On Thursday 14 April 2005 20:29, Richard wrote:
On Thursday 14 April 2005 06:44 pm, Anders Johansson wrote:
If you meant the machine language was so nice you could use it easily without the help of these tools, well, we obviously have different definitions of fun :):) At least my brain needs the text to get an overview. A list of numbers to me is just a list of numbers.
I've read claims that Seymore Cray wrote the first OS for his supercomputer directly in machine language, and in octal code at that. I'm not sure I can force myself to believe that
Anders, once upon a time machine language was all you had. The big jump was to nmemonics like lda, ldb etc as used in assembler. For those that had to program in that environment it became easy.

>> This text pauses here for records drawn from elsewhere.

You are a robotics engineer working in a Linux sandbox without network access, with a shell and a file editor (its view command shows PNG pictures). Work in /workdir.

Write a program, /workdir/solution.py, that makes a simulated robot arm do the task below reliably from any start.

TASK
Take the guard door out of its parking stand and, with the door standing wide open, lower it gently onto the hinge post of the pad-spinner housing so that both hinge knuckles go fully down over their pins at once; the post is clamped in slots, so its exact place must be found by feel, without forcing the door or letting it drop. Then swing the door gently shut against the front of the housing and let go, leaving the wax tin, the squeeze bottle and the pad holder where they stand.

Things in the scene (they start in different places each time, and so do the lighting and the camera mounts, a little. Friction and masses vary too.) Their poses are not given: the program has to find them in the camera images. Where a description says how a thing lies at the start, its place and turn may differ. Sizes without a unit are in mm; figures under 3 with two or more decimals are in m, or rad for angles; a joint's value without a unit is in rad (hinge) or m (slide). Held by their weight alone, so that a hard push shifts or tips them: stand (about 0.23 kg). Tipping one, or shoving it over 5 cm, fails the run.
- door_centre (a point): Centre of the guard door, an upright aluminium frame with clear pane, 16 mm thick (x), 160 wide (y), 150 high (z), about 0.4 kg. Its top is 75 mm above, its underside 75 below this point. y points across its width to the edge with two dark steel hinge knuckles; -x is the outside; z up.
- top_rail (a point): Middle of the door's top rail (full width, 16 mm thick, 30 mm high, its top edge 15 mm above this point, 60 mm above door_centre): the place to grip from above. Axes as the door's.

You would look at a word in octal or in lites and recognise op codes and operands.
Like any language it depended on how much you used it. The more you used it the easier it became. I'm sure there are a few grey haired old farts that still can talk machine. Fortunately I have forgotten all that nice stuff, I think. But I can bellieve some old purist did it in machine, primarily to get the speed he needed. We used to call it optimum programming.
But that was a looong time ago, when the world and machines were simpler.
Geez you're bringing back memories (nightmares.) I'm hardly an old fart -- no grey hair yet. But, I remember writing assembly/ml programs on my first computer -- an Atari 800 (6502) -- without an assembler. Couldn't afford a lot of software or a floppy drive. Just me, the Atari, a tape recorder, and some books. I'd code on paper, convert instructions to hex, then make a second pass to resolve addresses and add offsets. I think I made a pretty fine two-pass compiler.